We use cookies. Read the Privacy and Cookie Policy

КРОНШТАДТСКИЙ ПРОТИВ ТОЛСТОГО

Священник Филипп Ильяшенко пишет, что поводом к «публичному знакомству» отца Иоанна и Толстого «послужило широко известное “Определение” Святейшего Синода». Это не совсем верно. Если бы это было так, то начало борьбы Иоанна Кронштадтского против Льва Толстого носило бы совсем уж сомнительный характер. Это было бы выступление кронштадтского протоиерея против Толстого уже после того, как о его отпадении от Церкви официально объявил Синод. На самом деле первое публичное выступление отца Иоанна против Толстого состоялось еще в 1896 году, когда в газете «Пастырский собеседник» (№ 49, от 7 декабря) появилось «Слово» И.И.Сергиева «О слепоте духовной».
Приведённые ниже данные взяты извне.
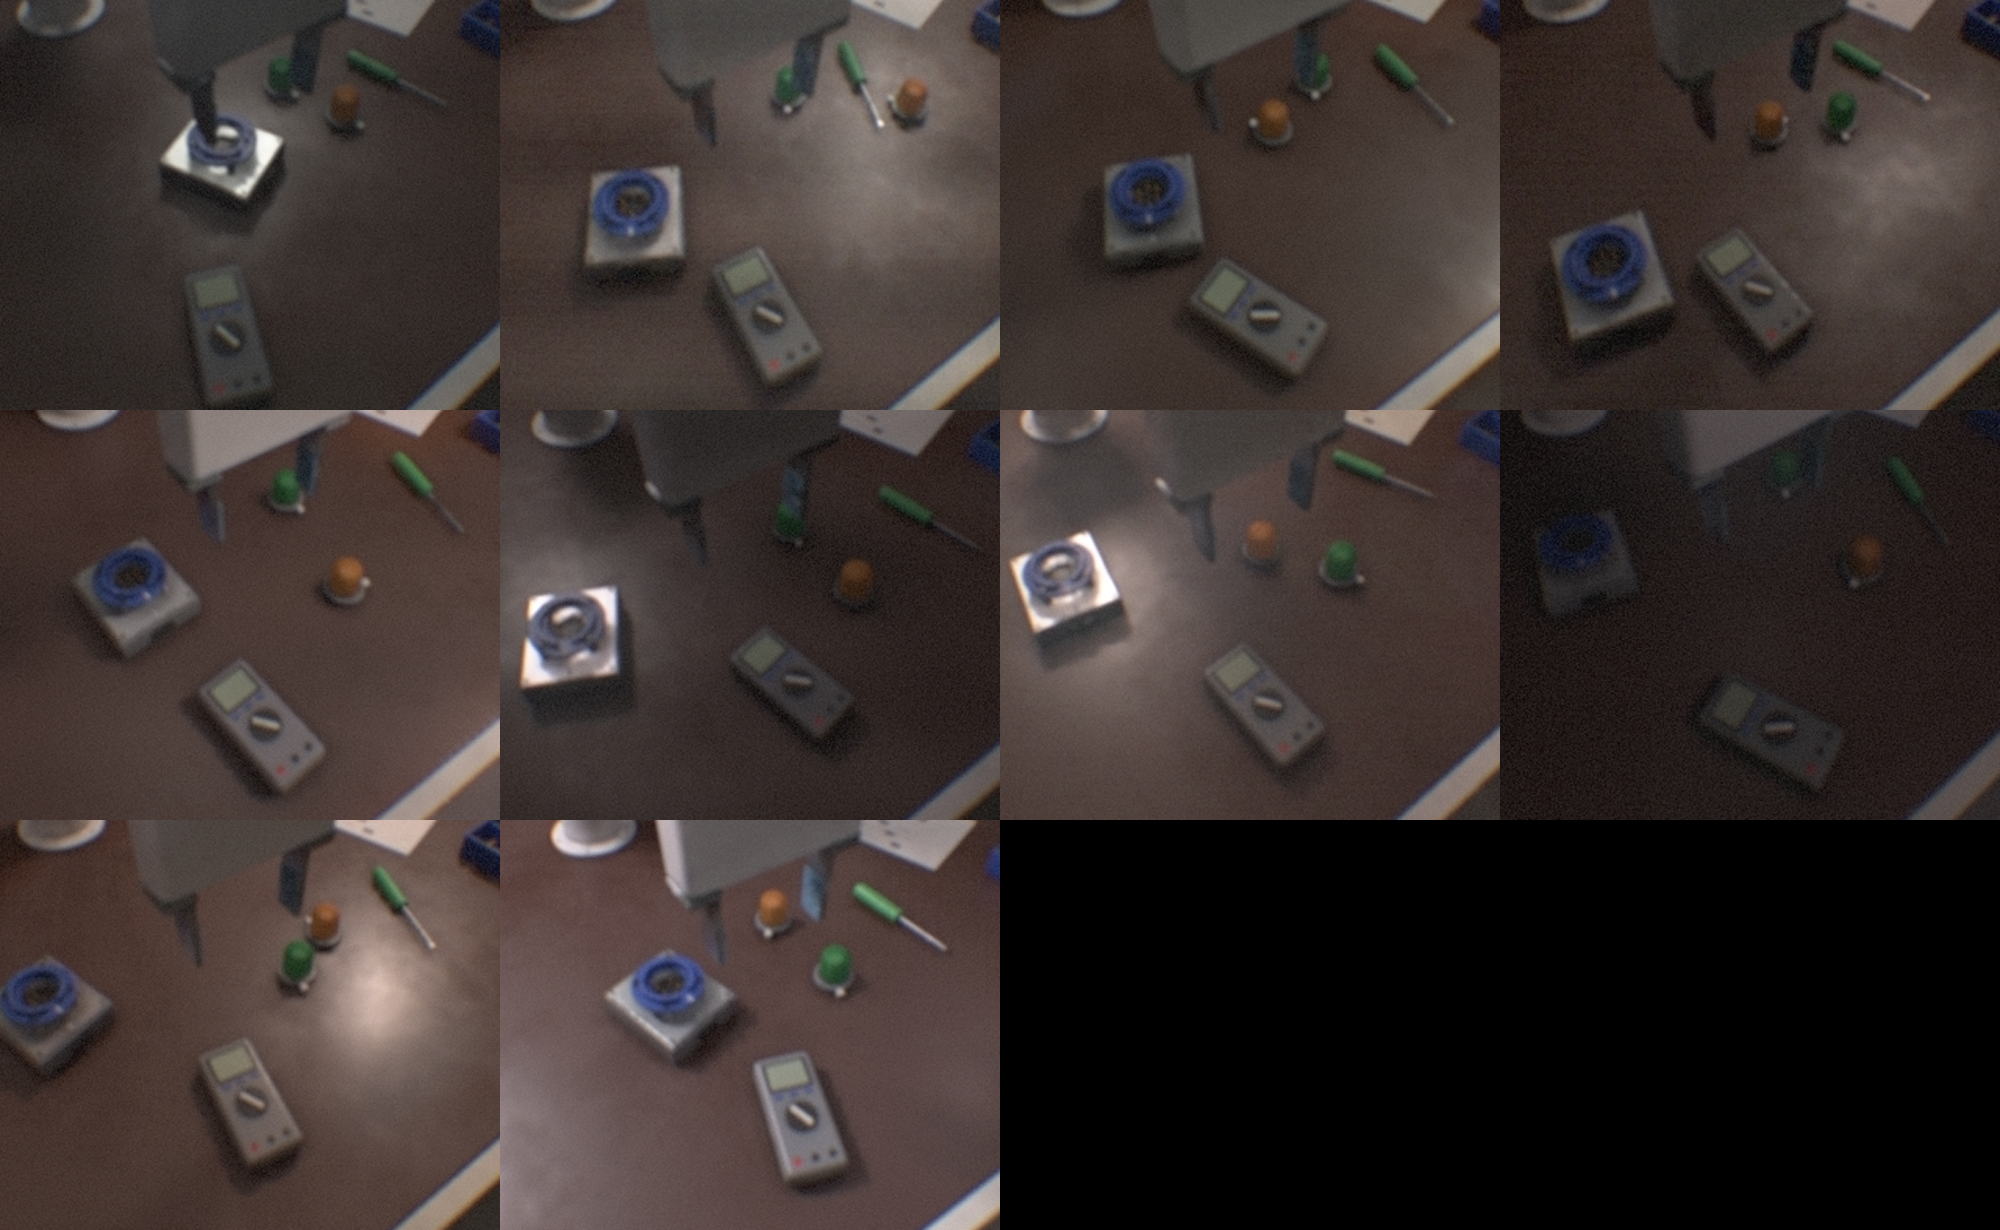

В 1898 году в Москве была издана брошюра за именем Иоанна Кронштадтского «Несколько слов в обличение лжеучения графа Льва Толстого». А в 1903 году (на обложке стоял 1902 год) книга вышла уже вторым изданием.

Таким образом, Иоанн Кронштадтский выступил обличителем Толстого задолго до вынесения синодального «Определения», когда в самом Синоде еще только возникали первые мнения о необходимости отлучения писателя. В своих же устных проповедях он стал выступать против Толстого еще раньше – по-видимому, в начале 90-х годов. Это следует из дневника А.В.Жиркевича 1891 года. Поэтому, скорее всего, именно 1891 год надо считать началом «публичного знакомства» отца Иоанна Кронштадтского и Толстого.

Но здесь мы должны сделать паузу. То, что говорил и писал Иоанн Кроштадтский о Толстом, на первый взгляд, не может подлежать серьезному анализу. Не без причины биографы отца Иоанна стараются избегать цитировать наиболее горячие места из этих выступлений. Это не полемика, а брань, недостойная не только священника, но и просто христианина.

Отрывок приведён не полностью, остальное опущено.